Caws Pobi, Caws Pobi

Makes a single serving (serving a crowd?)

2/3 cup of grated cheddar (about 2 oz)
1 teaspoon butter
2 oz ale
just under 1 teaspoon of mustard
pinch salt
pinch pepper
2 slices (½" thick) barley bread
about 1 Tablespoon of butter for the bread slices


Toast, then butter the bread slices while you melt the butter in the ale in a shallow saucepan over low heat. Add the cheese and stir until it's just melted. Do not let it boil. Add the mustard, salt and pepper. Pour over the toast and broil for a few seconds under the grill, until the cheese is bubbling and brown.


Is it rarebit or rabbit? Historically, it looks like the latter is the older form, an English conceit, which they practise against other people's dishes as well: they called an anchovy-enhanced scrambled egg dish Scotch Woodcock. Tamaid Anghyffredin Cymreig is the Welsh translation of the English name; literally, it means ‘uncommon Welsh bit.’ The truer form, which we use here, is caws pobi ‘toasted cheese.’

That the Welsh have always loved their toasted cheese, we have verified from an English insult related by Andrew Boorde, writing in 1542 (as quoted in Hartley):

Fynde wryten amonge old jestes how God made St. Peter porter of heven. And that God of his goodness suffred many men to come to the kyngdome with small deservyng. At which tyme, there was in heven a grete company of Welchmen with they rekrakynge and babelynge trobled all the others. Wherefore God says to St. Peter that he was wery of them and he would fayne have them out of heven. To whome St. Peter sayde, “Goode Lorde, I warrent you that shall be shortly done.” Wherefore St. Peter went outside of heven gayts and cryd with a loude voyce, “Cause Babe! Cause Babe,” that is as moche to say, ‘Rosty'd chese!’ Which thynge the Welchmen herying ran out of heven a grete pace...And when St. Peter sawe them all out he sodenly went into Heven and lokkyd the dore! and so aparyd all the Welschmen out!
This also shows that the Welsh pronounciation of ‘Caws Pobi’ was heard as “Cause babie” by the Saxon ear at the time.

We prefer barley loaves to white here for authenticity. Barley for baking was popular in Devon, Wales, and Cornwall, and is still widely used today in the north and west, not just in bannocks and porridges, but throughtout Welsh cookery (see David and Hartley). Note the inclusion of a handful of barley in the Cawl ffa.

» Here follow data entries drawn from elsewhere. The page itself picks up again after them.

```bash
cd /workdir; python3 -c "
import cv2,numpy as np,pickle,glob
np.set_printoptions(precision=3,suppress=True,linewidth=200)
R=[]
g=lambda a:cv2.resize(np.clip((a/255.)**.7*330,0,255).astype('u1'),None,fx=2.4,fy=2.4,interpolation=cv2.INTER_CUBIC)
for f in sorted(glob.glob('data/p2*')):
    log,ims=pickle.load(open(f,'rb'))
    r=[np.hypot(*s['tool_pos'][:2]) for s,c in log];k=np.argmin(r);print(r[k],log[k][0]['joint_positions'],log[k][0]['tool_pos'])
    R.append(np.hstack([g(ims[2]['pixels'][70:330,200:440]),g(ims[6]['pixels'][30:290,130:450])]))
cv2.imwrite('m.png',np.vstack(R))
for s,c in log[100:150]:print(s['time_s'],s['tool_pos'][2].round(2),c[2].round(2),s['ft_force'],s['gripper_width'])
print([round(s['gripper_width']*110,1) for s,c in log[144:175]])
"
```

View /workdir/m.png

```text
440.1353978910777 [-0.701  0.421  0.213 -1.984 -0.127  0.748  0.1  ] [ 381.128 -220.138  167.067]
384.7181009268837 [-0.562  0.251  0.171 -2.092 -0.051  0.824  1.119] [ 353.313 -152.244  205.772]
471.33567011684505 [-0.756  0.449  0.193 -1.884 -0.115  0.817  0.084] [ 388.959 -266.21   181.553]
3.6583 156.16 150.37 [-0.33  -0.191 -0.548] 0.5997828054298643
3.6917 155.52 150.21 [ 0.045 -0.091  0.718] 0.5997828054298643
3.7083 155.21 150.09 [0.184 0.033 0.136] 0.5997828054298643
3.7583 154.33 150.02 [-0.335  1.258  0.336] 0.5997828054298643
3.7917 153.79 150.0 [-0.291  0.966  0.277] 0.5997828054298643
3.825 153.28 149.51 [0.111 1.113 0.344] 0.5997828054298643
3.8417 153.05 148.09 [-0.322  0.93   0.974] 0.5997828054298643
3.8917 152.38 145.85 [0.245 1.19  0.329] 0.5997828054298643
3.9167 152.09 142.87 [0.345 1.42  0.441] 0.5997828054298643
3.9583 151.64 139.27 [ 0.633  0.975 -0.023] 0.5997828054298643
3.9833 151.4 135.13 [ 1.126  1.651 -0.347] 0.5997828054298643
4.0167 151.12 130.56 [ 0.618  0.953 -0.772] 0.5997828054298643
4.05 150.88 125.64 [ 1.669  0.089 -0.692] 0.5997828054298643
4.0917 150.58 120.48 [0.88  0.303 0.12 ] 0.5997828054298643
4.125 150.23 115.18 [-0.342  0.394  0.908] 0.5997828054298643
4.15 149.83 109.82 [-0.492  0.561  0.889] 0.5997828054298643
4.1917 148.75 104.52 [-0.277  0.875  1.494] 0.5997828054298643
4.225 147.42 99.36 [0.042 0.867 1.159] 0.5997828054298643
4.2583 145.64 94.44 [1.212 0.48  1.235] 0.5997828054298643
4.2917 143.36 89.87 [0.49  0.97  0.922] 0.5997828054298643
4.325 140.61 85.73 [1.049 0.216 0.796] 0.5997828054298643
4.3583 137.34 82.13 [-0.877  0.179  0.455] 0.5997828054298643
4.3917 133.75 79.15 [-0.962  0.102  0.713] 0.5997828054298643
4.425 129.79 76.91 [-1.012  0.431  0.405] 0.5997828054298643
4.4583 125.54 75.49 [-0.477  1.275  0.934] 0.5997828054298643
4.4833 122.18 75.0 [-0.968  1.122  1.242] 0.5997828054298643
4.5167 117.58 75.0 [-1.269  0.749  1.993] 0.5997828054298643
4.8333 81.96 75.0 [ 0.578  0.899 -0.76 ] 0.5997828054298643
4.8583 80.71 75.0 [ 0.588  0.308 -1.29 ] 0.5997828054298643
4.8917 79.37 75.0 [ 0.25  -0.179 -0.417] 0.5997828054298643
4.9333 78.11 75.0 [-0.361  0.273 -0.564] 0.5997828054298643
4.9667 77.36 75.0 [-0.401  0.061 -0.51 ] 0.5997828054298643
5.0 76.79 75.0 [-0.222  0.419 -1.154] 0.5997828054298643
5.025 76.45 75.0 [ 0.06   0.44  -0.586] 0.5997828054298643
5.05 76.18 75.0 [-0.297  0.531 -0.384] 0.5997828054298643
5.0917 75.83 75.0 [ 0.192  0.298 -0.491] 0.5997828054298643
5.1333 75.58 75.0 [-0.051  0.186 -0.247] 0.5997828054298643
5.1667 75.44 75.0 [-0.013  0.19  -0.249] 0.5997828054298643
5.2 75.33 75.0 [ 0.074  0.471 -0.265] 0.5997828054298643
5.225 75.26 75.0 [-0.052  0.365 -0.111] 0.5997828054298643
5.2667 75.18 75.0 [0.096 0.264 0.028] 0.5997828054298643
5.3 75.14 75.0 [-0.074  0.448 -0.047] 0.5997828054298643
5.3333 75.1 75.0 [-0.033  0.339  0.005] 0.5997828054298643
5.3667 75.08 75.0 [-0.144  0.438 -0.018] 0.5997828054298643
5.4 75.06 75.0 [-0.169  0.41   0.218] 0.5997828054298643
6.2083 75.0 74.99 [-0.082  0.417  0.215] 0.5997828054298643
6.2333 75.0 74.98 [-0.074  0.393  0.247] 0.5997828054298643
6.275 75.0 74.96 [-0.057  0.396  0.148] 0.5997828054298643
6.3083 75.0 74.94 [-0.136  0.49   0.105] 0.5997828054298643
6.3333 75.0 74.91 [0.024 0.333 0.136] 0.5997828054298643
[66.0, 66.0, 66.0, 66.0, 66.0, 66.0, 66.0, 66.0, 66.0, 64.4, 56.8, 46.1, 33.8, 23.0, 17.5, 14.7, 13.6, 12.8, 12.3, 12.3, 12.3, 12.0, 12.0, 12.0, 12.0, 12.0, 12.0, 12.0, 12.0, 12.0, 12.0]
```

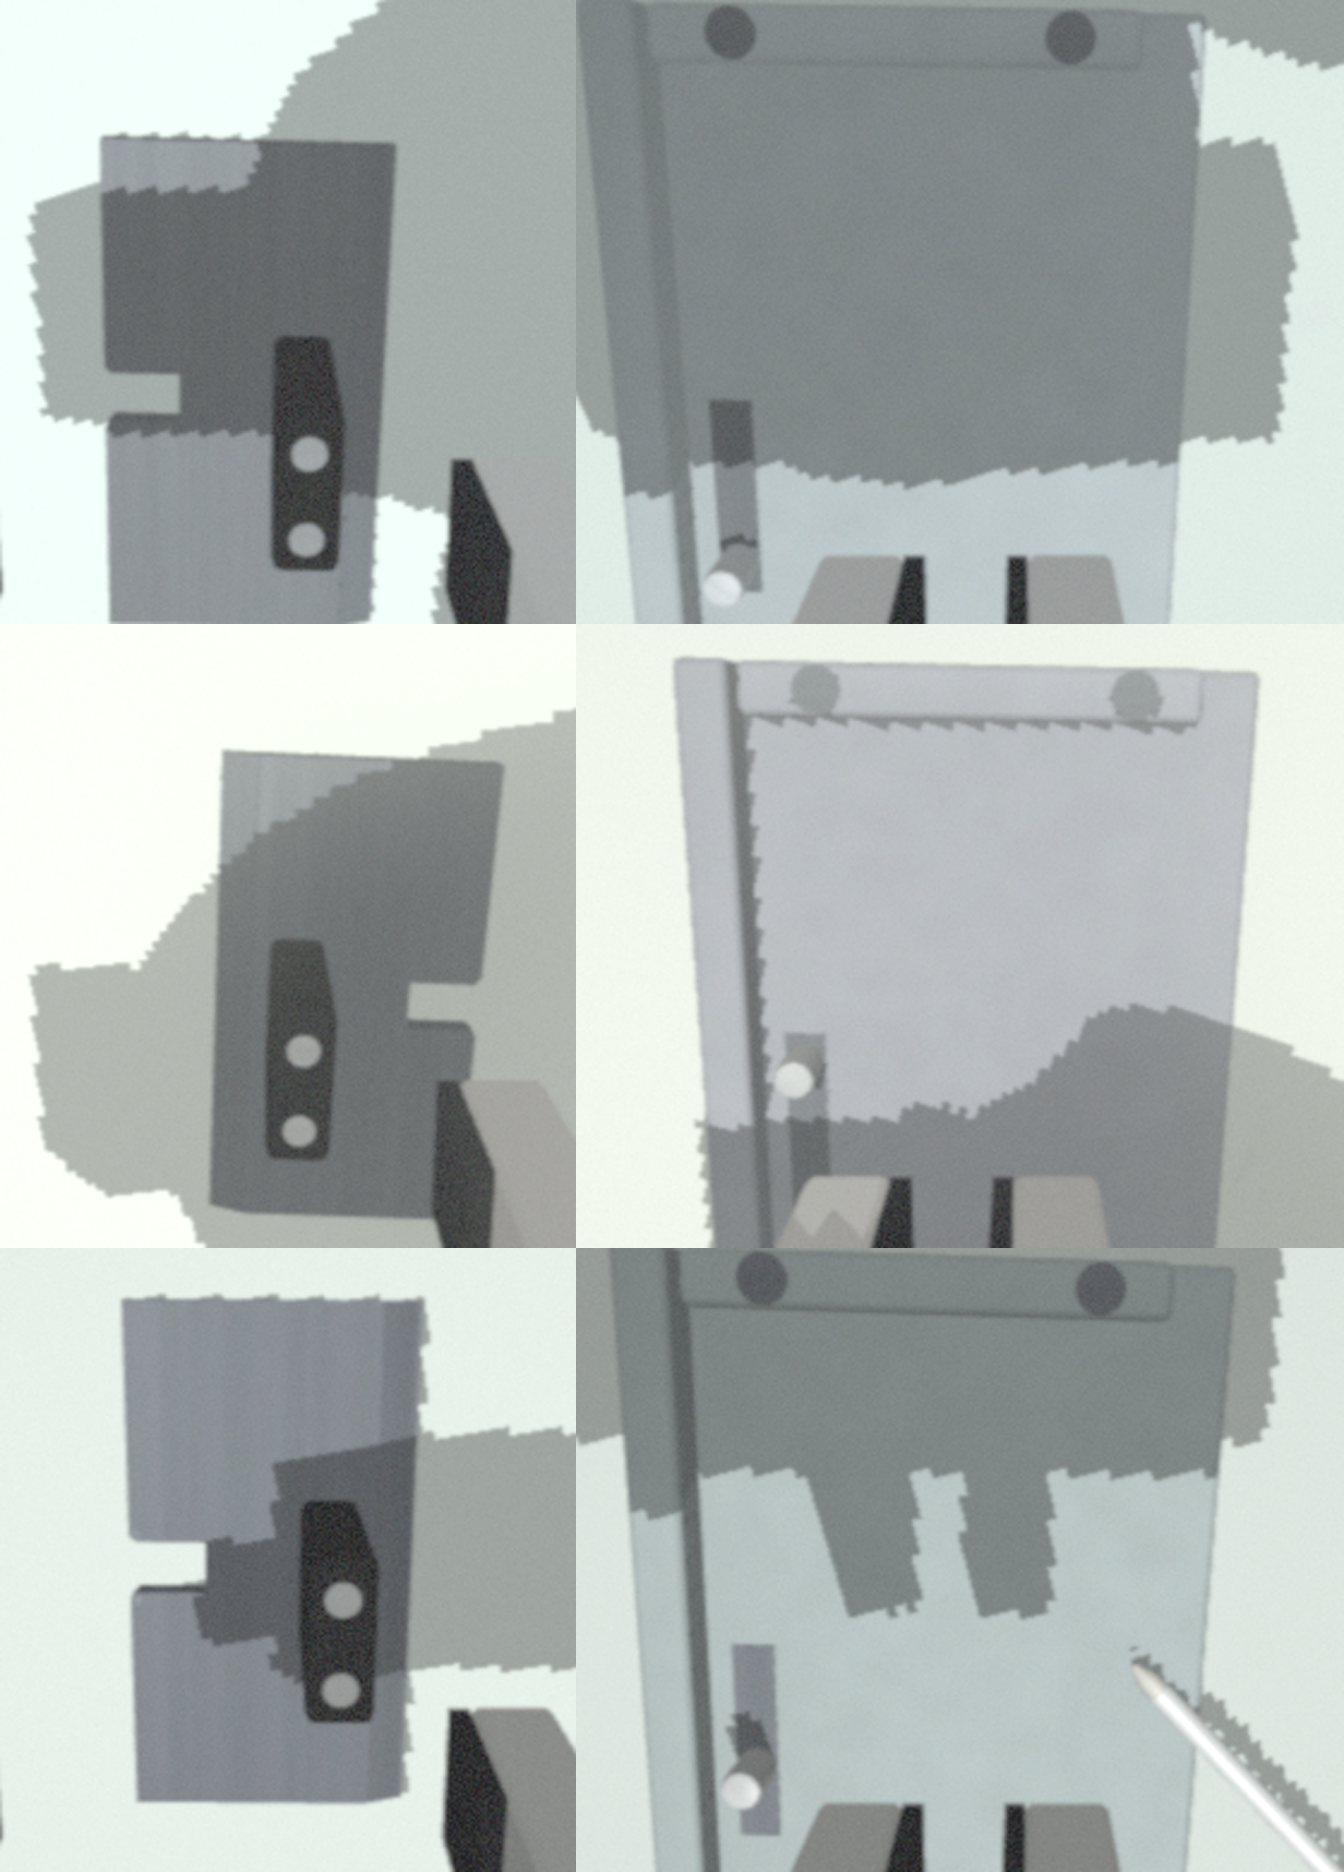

While there can be many variations of rarebit (more mustard, less mustard, a dash of Worcestershire, a sprinkle of cayenne), ale is universally included. No British recipe ever excludes it, only the puritanised American ones do. The British recipes also suggest that beer (not ale!) is the beverage of choice to serve with the meal.

If you can find it and afford it, use a good, sharp farmhouse cheddar, not the mass-produced stuff. And under no circumstances may you use flourescent American mustard. If you refuse to make your own potent British-style mustard, at least use a Dijon.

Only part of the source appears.